Maria’s hands had swollen so much when she was pregnant that she’d had to have her wedding band cut off. She hadn’t worn a ring since. It made Dom feel uneasy, because a guy’s wife
had
to have a nice ring, a symbol that someone loved her more than anything.
She touched the pendant he’d given her. “I’ve got this, Dom. I’ll wear it until the day I die.”
“Yeah, but—”
“What have
you
got? You don’t have a ring.” It was true; rings snagged inside his gloves, and they were a real hazard when handling cables and machinery. “You’ve got to have something. I’ve never given you something to keep with you. We’ve got to have something so that we’re
together.”
She wiped her hands and started looking through the kitchen drawers where most of the household paperwork ended up. Eventually she pulled out a photograph and grabbed a pen.
“Here.” She wrote something on the back of the photo and handed it to him. “Remember this?”
It was a picture that Carlos had taken of them in a bar off Embry Square, just before Dom began commando training. Dom turned over the photo to read what she’d written.
“So you’ll always have me with you,” she said. “Don’t let me go. Keep it in your pocket. Please.”
“You know I will.”
When he put his arms around her these days, he felt as if she was clinging to him for safety. There was nothing harder than picking up his holdall and leaving her behind. He was determined to cherish every minute of the leave he had left, even if it meant stopping her from sitting in those dead, frozen bedrooms.
“He’s busy.”
Marcus’s voice made Dom jump. “Your dad …”
“He got a call to see the man.” Marcus shrugged. He’d put his I-don’t-really-care face on. “His secretary at the uni said she didn’t know when he’d be back. Can’t say no to Prescott.”
“Sorry, Marcus.”
“Hey, got to go. I’ll pick you up when it’s time to ship out, Dom. Take care of yourself, Maria.”
And Marcus was gone, just like that: no hugs, no gradually edging toward the door, just a clear signal that he was going, and he never looked back. He wasn’t keen on goodbyes.
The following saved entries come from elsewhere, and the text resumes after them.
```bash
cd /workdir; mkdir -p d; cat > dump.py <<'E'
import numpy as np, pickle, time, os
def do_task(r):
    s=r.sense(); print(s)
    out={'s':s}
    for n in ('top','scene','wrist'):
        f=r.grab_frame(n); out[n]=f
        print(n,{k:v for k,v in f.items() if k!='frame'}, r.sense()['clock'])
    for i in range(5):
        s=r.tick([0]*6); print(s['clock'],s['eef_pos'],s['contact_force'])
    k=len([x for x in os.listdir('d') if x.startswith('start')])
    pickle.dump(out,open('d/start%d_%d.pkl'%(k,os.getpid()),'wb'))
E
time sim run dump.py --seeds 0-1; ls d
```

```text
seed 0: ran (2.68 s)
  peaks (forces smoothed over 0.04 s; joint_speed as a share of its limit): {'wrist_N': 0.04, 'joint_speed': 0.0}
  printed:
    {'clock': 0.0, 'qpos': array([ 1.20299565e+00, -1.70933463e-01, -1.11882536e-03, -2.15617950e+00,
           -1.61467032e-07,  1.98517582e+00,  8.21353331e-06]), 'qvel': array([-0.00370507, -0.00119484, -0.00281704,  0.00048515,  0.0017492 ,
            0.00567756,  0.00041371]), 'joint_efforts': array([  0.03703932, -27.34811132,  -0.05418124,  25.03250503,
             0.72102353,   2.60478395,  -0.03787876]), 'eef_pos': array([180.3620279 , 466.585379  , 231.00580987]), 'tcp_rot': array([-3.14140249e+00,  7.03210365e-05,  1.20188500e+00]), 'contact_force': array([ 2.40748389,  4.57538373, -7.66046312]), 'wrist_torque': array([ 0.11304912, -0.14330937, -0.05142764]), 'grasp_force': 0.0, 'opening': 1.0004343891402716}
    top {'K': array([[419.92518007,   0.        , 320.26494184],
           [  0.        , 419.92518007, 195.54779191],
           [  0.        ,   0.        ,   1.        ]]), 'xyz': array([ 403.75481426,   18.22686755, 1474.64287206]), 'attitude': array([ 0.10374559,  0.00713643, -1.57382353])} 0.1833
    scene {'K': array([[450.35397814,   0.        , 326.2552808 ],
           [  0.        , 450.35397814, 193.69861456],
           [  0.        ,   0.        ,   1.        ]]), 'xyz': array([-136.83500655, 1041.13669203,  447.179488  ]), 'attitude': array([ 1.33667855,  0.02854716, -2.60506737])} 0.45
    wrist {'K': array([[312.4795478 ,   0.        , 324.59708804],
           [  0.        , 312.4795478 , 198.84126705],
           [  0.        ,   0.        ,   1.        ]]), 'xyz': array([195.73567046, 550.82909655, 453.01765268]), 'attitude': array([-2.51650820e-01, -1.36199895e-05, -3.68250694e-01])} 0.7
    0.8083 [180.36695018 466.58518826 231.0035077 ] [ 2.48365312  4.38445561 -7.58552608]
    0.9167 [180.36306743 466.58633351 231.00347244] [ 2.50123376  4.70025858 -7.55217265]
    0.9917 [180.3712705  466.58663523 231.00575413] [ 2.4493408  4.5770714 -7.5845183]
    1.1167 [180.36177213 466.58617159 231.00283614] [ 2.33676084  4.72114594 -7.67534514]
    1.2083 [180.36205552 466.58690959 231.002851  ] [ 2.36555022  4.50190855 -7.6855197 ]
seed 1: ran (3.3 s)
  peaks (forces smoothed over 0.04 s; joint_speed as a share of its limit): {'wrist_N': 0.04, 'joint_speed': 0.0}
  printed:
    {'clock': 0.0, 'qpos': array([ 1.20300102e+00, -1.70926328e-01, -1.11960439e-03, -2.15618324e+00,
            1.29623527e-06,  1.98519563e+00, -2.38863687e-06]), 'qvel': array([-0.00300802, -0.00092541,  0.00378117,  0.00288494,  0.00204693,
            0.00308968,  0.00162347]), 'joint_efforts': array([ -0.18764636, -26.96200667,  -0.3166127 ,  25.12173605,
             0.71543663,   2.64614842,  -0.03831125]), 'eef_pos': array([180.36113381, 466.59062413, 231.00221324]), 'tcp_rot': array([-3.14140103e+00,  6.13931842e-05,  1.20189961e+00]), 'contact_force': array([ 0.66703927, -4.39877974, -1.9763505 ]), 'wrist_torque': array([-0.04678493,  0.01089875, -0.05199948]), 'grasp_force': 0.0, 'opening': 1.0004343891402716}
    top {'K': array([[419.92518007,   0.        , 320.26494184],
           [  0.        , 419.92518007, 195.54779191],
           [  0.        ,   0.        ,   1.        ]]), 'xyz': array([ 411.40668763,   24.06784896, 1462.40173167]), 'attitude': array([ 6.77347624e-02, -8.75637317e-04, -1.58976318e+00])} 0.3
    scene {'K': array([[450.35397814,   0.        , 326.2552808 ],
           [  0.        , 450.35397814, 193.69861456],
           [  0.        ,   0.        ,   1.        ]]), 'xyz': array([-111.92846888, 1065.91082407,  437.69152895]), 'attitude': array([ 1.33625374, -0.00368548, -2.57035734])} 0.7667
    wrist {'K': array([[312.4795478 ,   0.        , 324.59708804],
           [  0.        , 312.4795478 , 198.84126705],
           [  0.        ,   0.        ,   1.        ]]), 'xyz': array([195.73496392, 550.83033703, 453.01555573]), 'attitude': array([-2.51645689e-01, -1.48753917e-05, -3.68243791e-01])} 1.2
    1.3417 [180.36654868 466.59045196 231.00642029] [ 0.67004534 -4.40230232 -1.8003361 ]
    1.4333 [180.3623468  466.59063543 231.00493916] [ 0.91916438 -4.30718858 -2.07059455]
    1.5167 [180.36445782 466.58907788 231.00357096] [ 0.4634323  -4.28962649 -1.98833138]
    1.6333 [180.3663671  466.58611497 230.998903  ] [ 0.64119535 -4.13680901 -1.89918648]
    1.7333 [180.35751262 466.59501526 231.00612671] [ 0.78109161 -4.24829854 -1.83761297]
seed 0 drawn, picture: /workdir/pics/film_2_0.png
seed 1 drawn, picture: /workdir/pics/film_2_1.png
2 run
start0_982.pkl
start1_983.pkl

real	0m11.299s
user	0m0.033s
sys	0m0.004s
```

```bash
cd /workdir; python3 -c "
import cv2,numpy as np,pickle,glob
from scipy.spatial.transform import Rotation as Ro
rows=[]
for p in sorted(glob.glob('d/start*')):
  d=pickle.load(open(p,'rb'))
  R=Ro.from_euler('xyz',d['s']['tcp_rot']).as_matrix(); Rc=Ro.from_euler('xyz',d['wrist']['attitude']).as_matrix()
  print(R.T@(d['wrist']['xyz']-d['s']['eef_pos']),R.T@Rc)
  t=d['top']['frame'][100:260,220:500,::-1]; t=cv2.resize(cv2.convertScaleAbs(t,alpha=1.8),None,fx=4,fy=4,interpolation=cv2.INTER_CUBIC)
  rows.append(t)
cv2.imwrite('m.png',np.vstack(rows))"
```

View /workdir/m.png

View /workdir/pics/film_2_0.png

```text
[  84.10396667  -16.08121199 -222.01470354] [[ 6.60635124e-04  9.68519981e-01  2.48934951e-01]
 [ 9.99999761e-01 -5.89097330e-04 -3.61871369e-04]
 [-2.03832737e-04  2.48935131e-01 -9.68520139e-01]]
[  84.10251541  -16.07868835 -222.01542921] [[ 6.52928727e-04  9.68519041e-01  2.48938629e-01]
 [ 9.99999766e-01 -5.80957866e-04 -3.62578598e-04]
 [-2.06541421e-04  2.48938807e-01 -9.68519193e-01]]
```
Was anybody these days? Goodbyes had a habit of being permanent. The worst thing, Dom decided, was that he could remember none of his.
CHAIRMAN’S OFFICE, HOUSE OF THE SOVEREIGNS.
All politicians were assholes, but at least Prescott cut the crap and said what was on his mind. Hoffman could find something in that to admire. How long would it last, though ? The idealistic and the outspoken all got ground flat in the end—not that some of them had far to go.
Adam Fenix was supposed to be here
.
And Prescott wants me here because …
The last time Hoffman had been summoned to this level of meeting with Fenix present, he’d been tasked with sabotaging a weapon of mass destruction. The damn grubs must have come up with a new toy. It wasn’t as if they needed it. Maybe they were just getting bored with having to gut every human by hand, and they wanted the planet to themselves sooner rather than later.
“Attorney General,” Prescott said, “what are my options under the Fortification Act?”
The AG, Milon Audley, was past retirement age and looked like he’d seen it all before. “You may use it to declare martial law in part or all of the COG territories. Normally, the vote is carried even if—”
“No voting.” Prescott faced them across a table, not lounging behind his desk or staring out the window as if they were incidental to his plans. “I have the authority to declare martial law without consulting the assembly, haven’t I?”